Our Prime Minister recently set out a series of measures to deliver that long term sustainable growth. First, in Europe, we must unlock the full and untapped potential of the Single Market by, for example, fully implementing the Services Directive; removing the restrictions that hinder access and competition in services; and creating a digital single market. We estimate that these and other measures could add as much as €800 billion to the European economy.
Second, we must connect European and global markets more effectively. I have welcomed recent bilateral agreements such as the EU-Korea Free Trade Agreement and worked hard to bring it about. But the EU needs to keep its foot on the pedal and drive forward the World Trade Organisation’s Doha Round, while also working simultaneously on completing Free Trade Agreements with other large markets such as India and Japan. The UK and Ireland should be in the vanguard of the EU in sustaining progress in this vital area.
Thirdly we will work with a new drive to unleash enterprise, making it easier for businesses to start up, develop and prosper. We need a new approach to business regulation, and reducing the overall regulatory burden, especially for small and medium enterprises and we need to make sure the credit is available for these small businesses, which is why we have committed to the Enterprise Finance Guarantee Scheme in the UK for the next four years. I understand that similar measures are being taken here. We expect to make available between £600 million and £2 billion of lending to viable enterprises which lack sufficient collateral or enough of a track record for purely commercial lenders.
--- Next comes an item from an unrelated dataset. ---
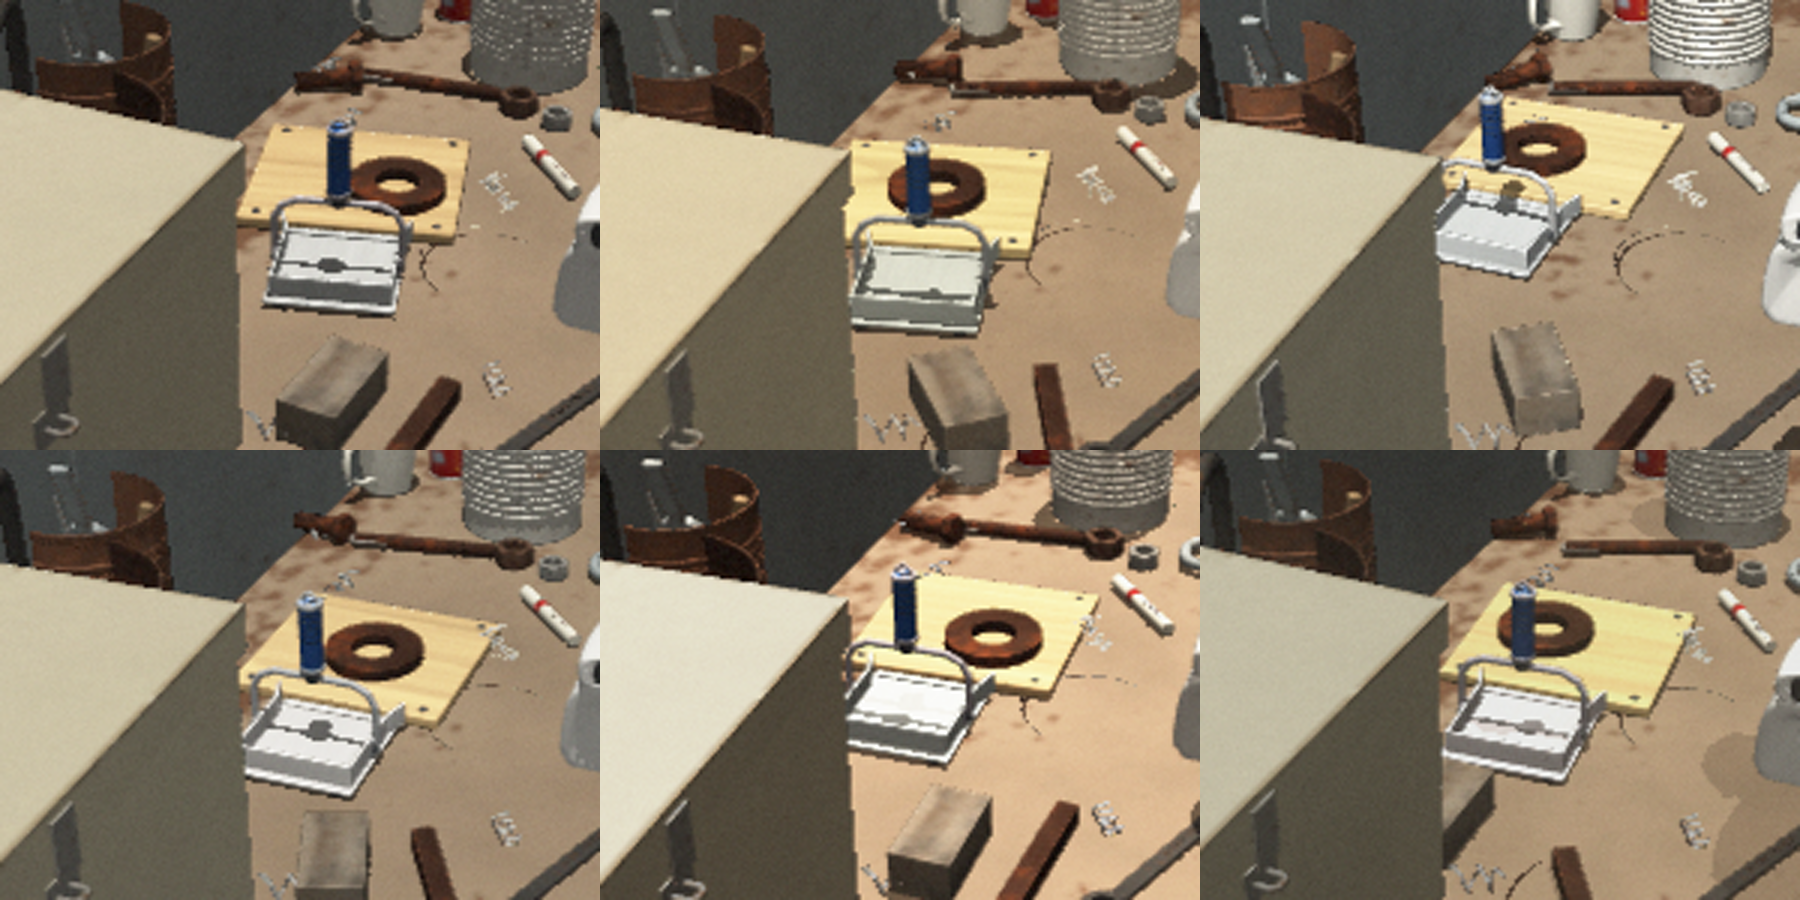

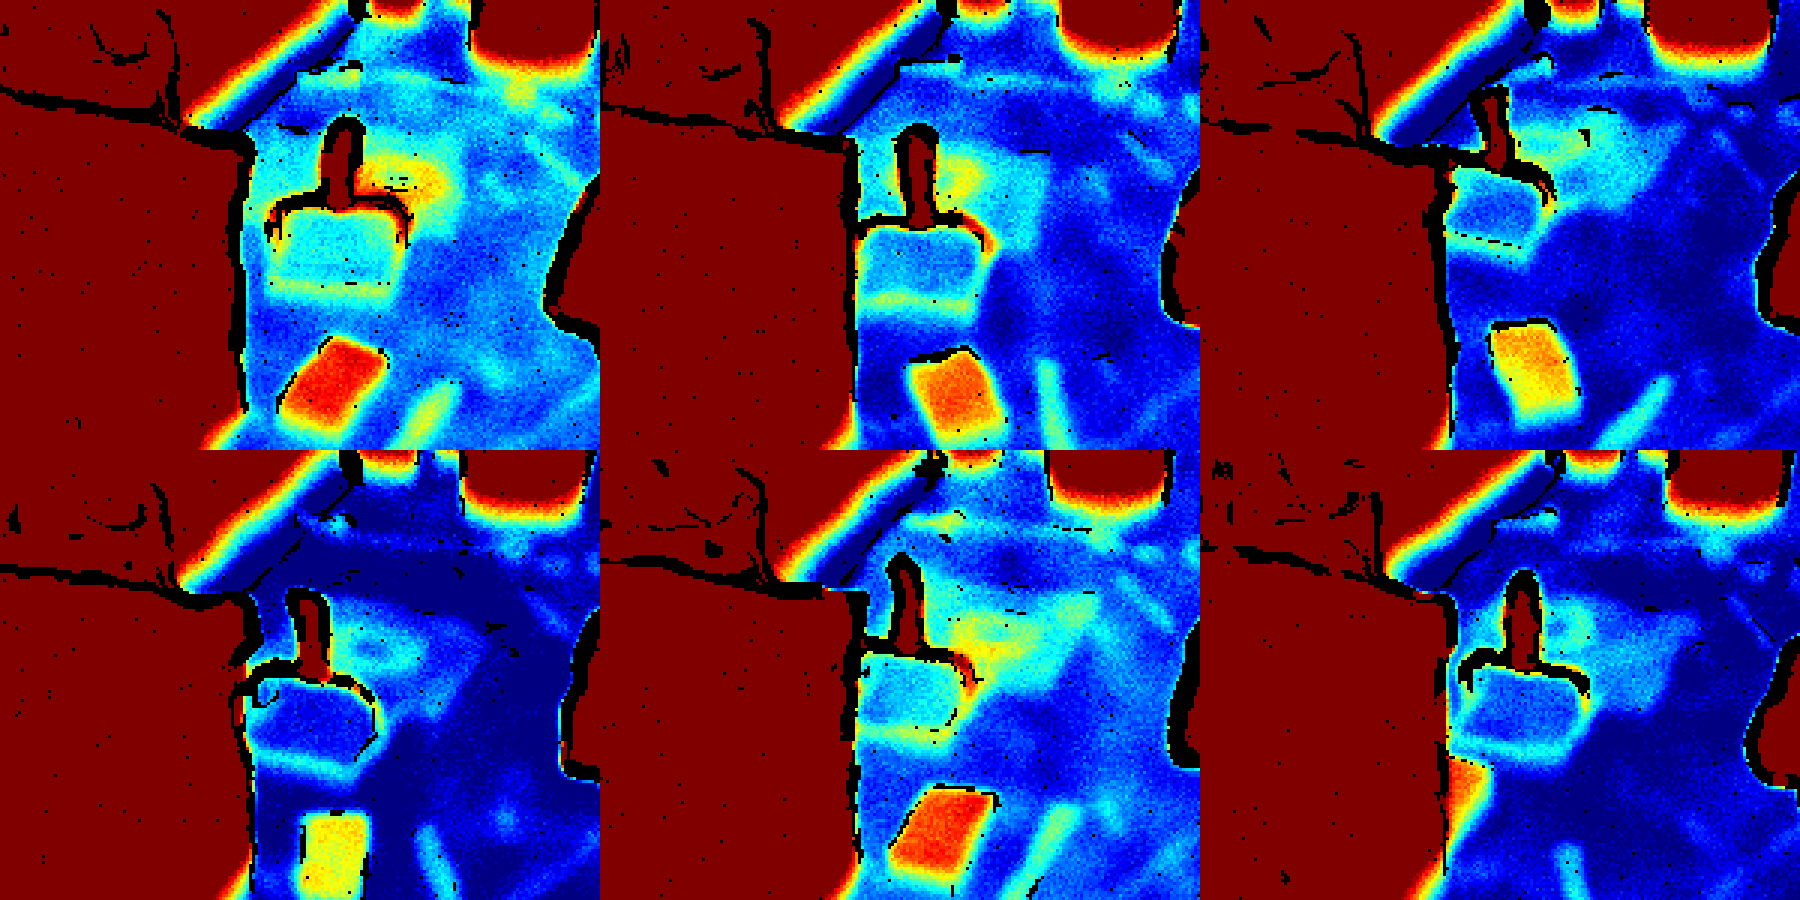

Finally, and this is a point close to many Irish hearts, we must build a strong and competitive European economy based on creativity and innovation by, for example, exploiting opportunities in low emission technology. Several Irish and UK companies have already gained international recognition for their achievements in this area. We should strive to remain in the lead in this sector, which has enormous potential for future growth.
As we look to the future, British and Irish companies will continue to seek out opportunities over the sea, to encourage growth and development and to succeed on the global stage. The UK Trade & Investment Agency has offices all over the world offering a range of services to those companies and also to Irish companies who have set up in the UK. As does Enterprise Ireland. We will continue to work with companies at every stage in the export journey and work with international and Irish companies seeking to establish themselves in the UK.
International trade is pivotal to our Government’s plans for a private sector led recovery. There will be no other form of recovery other than a private sector lead recovery. We want to see more international connections forged, more trade barriers lowered, and more potential unleashed.
Ireland is a close and trusted partner, with whom I am sure we will continue to work closely in the coming years to achieve a strong and sustainable recovery.